Il est incontestable, disait-il dès 1856, que la création d’entreprises montées par actions et susceptibles d’une extension illimitée sans garantie contre les premiers fondateurs, et l’exploitation de la crédulité publique par l’agiotage sans emploi utile des valeurs créées est bien faite pour inviter les gouvernemens à combattre les maux et à prévenir les dangers qui résultent de cette multiplicité des institutions de crédit. Les exemples de fortunes trop faciles et trop rapides entraînent les gens estimables à négliger le gain dur, mais modéré, qui les faisait vivre, et les lancent dans une folle existence ou les dégoûtent du présent.


Bismarck, dès 1856, voulait lutter contre cet « esprit de vertige. » Il aurait tenu tête à toutes les coteries de Bourse et de Cour. Il eût crevé d’une boutade les grandes phrases et les grands projets :


Après Sadowa, racontait-il un jour, mon gracieux maître avait décidé d’enlever un morceau de territoire à chacun des princes battus, comme punition : « Je vais, me répétait-il sans cesse, exercer la justice de Dieu. » Je finis par lui répondre qu’il valait mieux laisser Dieu exercer sa justice lui-même.

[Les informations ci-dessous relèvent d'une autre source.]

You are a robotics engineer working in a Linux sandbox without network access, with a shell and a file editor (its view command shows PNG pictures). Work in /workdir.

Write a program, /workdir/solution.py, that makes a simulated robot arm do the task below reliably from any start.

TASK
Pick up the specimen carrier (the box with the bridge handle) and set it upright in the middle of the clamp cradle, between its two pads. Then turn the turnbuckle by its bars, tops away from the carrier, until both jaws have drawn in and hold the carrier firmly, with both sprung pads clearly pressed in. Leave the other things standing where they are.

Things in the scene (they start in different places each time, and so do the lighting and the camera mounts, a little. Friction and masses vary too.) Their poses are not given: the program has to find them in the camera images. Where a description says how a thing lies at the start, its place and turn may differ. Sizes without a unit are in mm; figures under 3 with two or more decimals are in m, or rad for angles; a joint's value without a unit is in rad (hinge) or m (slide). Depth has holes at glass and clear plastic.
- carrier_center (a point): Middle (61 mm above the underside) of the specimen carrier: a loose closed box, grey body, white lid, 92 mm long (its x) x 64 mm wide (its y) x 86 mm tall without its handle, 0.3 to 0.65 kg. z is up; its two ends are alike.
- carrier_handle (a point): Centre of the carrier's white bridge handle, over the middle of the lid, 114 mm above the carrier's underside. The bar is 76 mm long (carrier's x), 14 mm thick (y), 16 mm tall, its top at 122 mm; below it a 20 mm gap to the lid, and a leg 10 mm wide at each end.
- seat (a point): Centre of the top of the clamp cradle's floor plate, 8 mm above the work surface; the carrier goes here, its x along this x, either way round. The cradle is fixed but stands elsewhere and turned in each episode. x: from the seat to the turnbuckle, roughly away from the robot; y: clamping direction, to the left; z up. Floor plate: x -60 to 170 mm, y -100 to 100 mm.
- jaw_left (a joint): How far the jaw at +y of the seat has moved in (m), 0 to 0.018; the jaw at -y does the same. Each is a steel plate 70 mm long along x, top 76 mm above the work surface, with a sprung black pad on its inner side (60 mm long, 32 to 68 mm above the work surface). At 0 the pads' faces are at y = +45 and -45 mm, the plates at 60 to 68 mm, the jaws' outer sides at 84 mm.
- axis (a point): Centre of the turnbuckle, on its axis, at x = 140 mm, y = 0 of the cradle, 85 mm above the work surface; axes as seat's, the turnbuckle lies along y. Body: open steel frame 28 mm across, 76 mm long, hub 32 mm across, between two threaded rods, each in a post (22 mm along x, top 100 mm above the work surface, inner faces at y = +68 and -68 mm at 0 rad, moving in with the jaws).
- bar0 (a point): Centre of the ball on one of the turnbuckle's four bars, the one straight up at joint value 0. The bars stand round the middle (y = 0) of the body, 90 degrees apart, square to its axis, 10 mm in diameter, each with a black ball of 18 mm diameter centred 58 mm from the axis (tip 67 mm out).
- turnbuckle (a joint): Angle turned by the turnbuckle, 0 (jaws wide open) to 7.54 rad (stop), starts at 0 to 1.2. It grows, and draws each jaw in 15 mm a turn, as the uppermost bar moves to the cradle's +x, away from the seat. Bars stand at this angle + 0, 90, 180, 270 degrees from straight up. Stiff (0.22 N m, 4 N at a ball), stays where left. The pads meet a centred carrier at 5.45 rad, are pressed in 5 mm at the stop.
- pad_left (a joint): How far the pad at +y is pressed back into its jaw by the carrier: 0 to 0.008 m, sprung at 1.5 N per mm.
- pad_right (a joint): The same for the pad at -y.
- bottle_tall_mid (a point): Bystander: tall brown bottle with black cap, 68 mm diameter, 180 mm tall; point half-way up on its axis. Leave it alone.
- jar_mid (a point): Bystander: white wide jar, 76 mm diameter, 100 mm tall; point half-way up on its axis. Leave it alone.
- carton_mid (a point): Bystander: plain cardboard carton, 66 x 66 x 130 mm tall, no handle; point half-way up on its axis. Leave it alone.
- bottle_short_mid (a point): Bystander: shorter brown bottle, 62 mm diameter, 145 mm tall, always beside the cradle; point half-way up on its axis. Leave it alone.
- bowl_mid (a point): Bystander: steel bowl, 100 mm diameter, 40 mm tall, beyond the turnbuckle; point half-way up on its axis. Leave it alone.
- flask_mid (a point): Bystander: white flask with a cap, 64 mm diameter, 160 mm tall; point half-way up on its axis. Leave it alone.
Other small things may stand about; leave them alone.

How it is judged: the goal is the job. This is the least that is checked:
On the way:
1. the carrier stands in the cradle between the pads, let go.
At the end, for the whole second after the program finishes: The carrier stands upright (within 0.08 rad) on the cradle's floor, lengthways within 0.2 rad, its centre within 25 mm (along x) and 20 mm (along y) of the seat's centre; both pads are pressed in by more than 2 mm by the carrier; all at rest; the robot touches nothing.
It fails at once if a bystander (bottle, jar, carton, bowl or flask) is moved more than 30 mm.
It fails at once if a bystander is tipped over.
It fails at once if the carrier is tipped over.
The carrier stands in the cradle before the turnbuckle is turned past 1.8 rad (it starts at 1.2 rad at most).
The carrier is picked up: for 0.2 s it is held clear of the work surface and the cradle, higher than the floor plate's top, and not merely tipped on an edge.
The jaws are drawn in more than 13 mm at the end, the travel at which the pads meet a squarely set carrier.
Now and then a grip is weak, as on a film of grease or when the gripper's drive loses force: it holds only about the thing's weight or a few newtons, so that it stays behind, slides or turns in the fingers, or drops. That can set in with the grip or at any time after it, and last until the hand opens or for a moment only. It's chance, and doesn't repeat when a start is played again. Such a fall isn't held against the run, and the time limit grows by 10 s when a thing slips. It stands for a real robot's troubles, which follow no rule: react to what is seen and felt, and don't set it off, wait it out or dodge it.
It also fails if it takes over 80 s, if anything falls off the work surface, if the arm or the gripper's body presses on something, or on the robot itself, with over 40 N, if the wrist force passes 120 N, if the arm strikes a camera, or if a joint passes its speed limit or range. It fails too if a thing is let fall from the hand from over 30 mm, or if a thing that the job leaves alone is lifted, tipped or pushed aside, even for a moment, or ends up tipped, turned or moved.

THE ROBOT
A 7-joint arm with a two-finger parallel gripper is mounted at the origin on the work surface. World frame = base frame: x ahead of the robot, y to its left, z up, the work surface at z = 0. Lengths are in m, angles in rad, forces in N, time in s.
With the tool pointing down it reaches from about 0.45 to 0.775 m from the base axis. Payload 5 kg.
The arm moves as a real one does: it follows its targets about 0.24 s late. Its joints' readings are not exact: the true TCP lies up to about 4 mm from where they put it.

Ce grand fourbe eût ménagé l’opinion de l’univers. Même après la dépêche d’Ems, même après le Congrès de Berlin, il voulait que le monde entier crût encore à sa franchise :


L’empire d’Allemagne ne repose que sur la confiance que l’on a de moi à l’étranger. En France, tout le monde a foi en ma parole. Le roi des Belges a dit encore tout récemment qu’un contrat écrit et signé ne valait pas une assurance verbale de ma part. Le Tsar a en moi une confiance illimitée. La Tsarine m’a dit en propres termes : « Toute notre confiance repose en vous. Nous savons que vous dites toujours l’exacte vérité et que vous faites ce que vous dites. »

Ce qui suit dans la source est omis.